Pese a eso, intento mantener el optimismo con el que anoche nos abrazábamos y felicitábamos al sonar las doce. "¡Que este año se cumplan todos tus deseos!". Intento creer que esta lluvia fría empieza a cumplir esas grandes aspiraciones. Me digo que, quizás, esta sea un agua purificadora enviada por los dioses para limpiar los despojos del año que dejamos atrás. Esta lluvia podría ser un agua lustral, cuya misión es lavar nuestras faltas y excesos.

Medio convencido, levanto la cabeza y dejo que la lluvia fina me picotee el rostro. La sensación es, en realidad, renovadora. El agua me enfría los párpados hinchados por el sueño escaso y el alcohol abundante. Ansiando aún más limpieza, abro la boca y saco la lengua. La lluvia cosquillea en mis papilas enjuagando los resabios amargos de la comilona.

Me convenzo, esta llovizna temprana es una buena señal del cielo. Este será un año de renovación. Nos lavaremos las amarguras. Nos restregaremos el alma hasta eliminar el sarro del resentimiento acumulado por las frustraciones. ¡Renaceremos!

Llevado por ese entusiasmo, ofreciendo mi rostro al cielo lluvioso, doy unos pasos a ciegas por la terraza mojada. Sin darme cuenta, resbalo sobre un plato de papel con restos de torta. Patino y aleteo antes de caer sentado sobre un globo. En lugar de reventarse, este expele una ventosidad tartamuda, similar a un pedo.

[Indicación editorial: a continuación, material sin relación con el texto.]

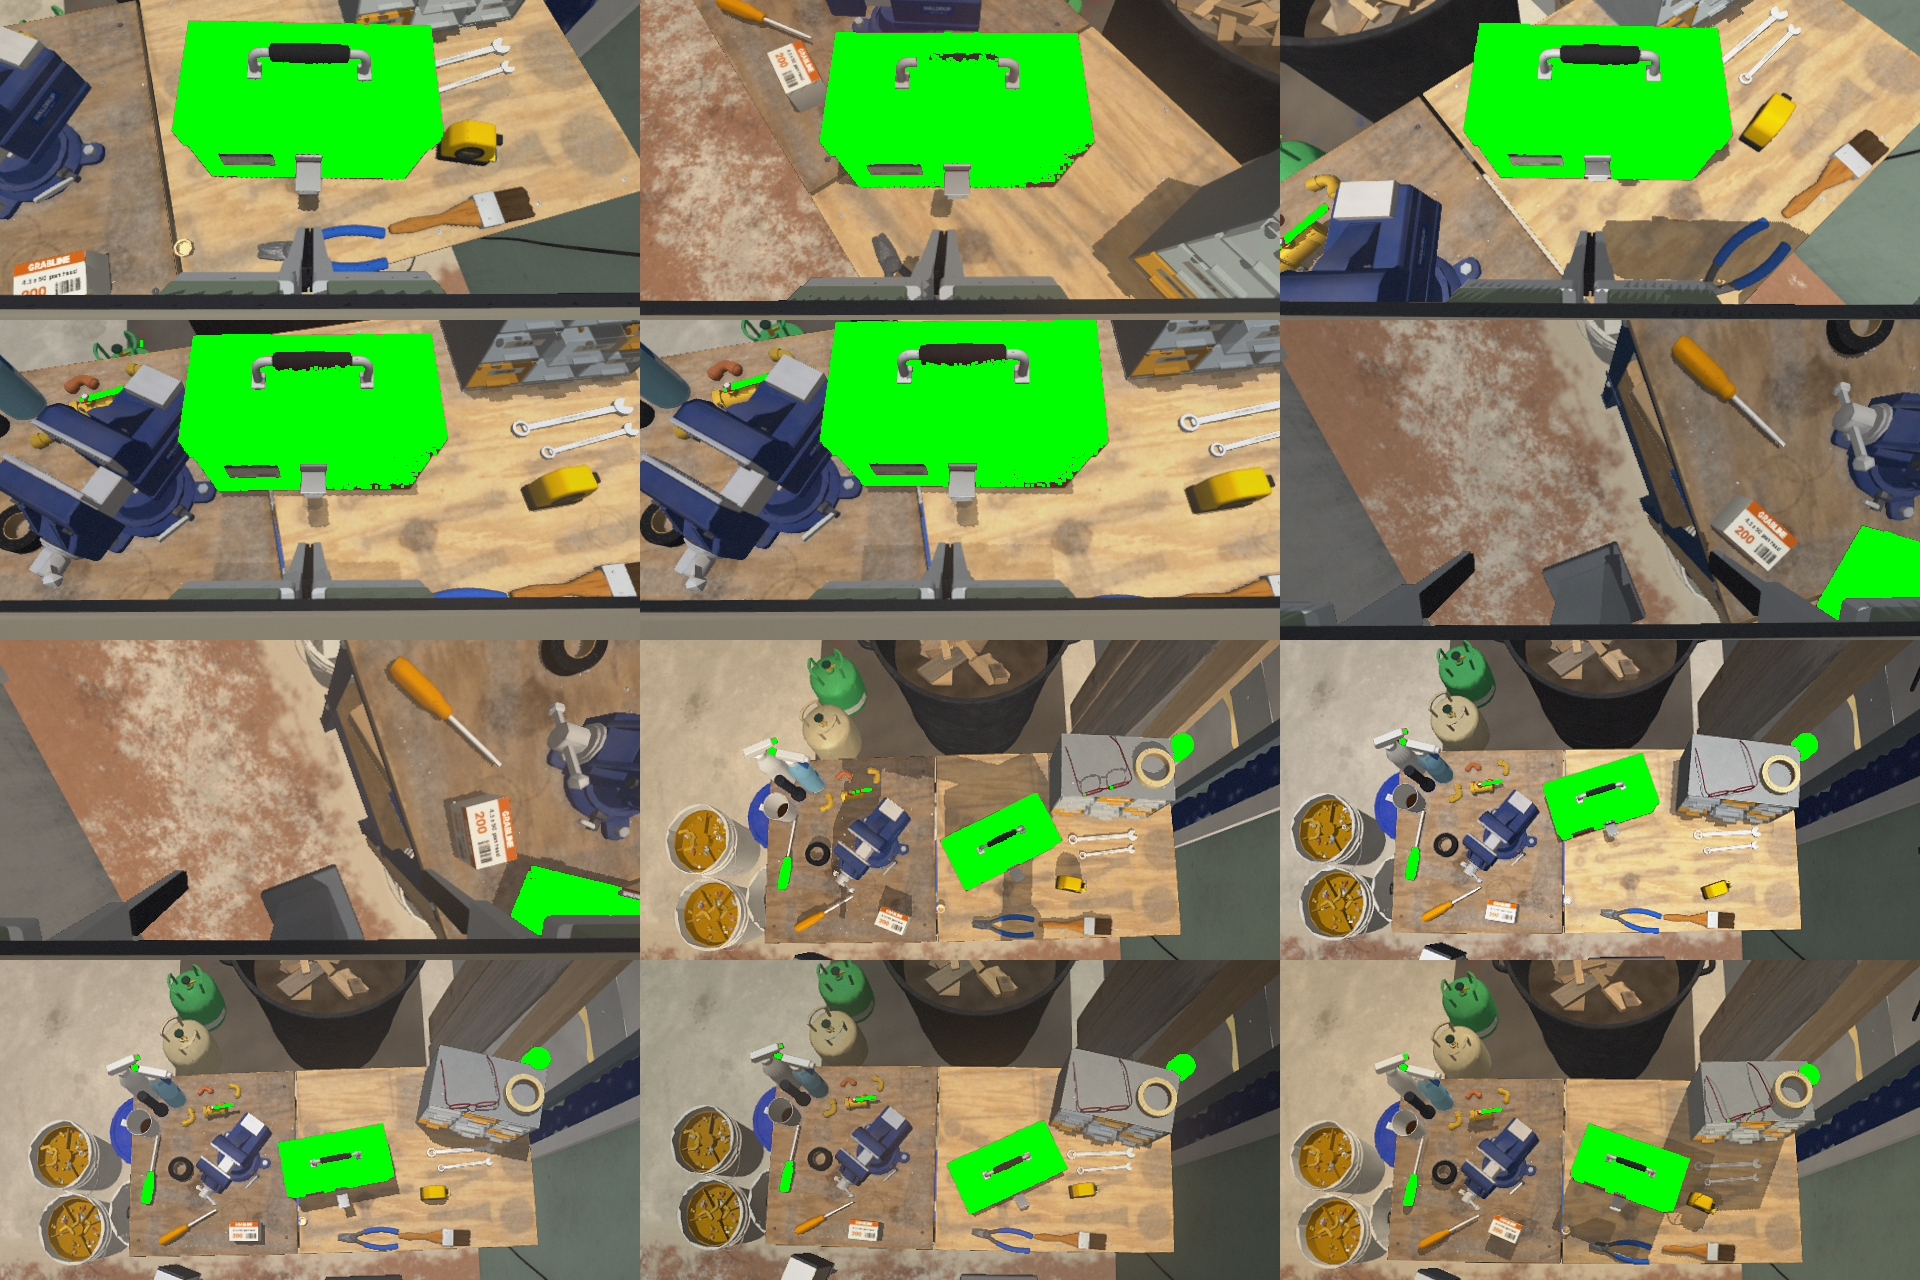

El camino más corto al ridículo es el optimismo exagerado (esa es una lección del año pasado que no deberíamos olvidar en este). Un resbalón basta para que una supuesta lluvia purificadora vuelva a mostrar lo que es: una miserable llovizna jabonosa y traicionera. Hace un minuto le agradecía al cielo su promesa de renovación y ahora me encuentro en el suelo, humillado y ofendido como un personaje de Dostoievski.

De los buenos deseos de anoche y de las esperanzas de este amanecer solo me quedan la indigestión y un hematoma en el coxis. Y, para colmo, este ni siquiera será un día soleado.

Optimismo bobo: olvidamos que los buenos deseos expresados durante esta noche vieja ya los formulamos el año anterior y todos los años precedentes, sin resultados. "¡Que este año se cumplan todos tus deseos!", exclamamos de nuevo, reacios a reconocer que nada se cumple del todo.

Es cierto, a veces un año nuevo nos trajo novedades excelentes. Pero estas bondades no eran las que pedíamos o, si lo eran, llegaron mezcladas con malas noticias. Excepcionalmente, y con mucho trabajo, cumplimos algún deseo muy intenso. ¿Pero cuántos otros sueños desechamos para realizar ese deseo acuciante?

Como la resaca sigue a la fiesta, la decepción acompaña a los deseos cumplidos. Nuestro sueño era mejor. La invención es superior a la realidad (y esta convicción sustenta a la literatura).

Además, una antigua sabiduría nos advierte contra el cumplimiento de nuestros deseos cuando pedimos nada menos que todo. Oscar Wilde reformuló un viejo proverbio aciago, así: "Cuando los dioses nos quieren perder, escuchan nuestras plegarias".

Ese proverbio solo es enigmático en apariencia. Siempre pedimos para el futuro. Pero el futuro es un lugar imprevisible donde los sueños de nuestra razón a menudo engendran monstruos: efectos colaterales. Cuando nuestro deseo más anhelado se cumple, resulta que su peso grandioso era una carga excesiva para nosotros o para los demás.

Si fuéramos sabios, cada noche de Año Nuevo, en lugar de desear y pedir siempre más, ofreceríamos algo. Ofreceríamos nuestro trabajo, nuestra paciencia, nuestra perseverancia ante las previsibles decepciones que siempre traen los años nuevos.

Un llamado a ofrecer más y pedir menos puede resultar escandaloso en esta época. Ahora el deseo es nuestro rey absoluto y su despótica voluntad demanda satisfacción inmediata.

En este primer día del nuevo año, agradezco humildemente a la llovizna el porrazo que me propinó. Dejo de mirar al cielo. Me levanto del suelo. Y me pongo a limpiar la terraza.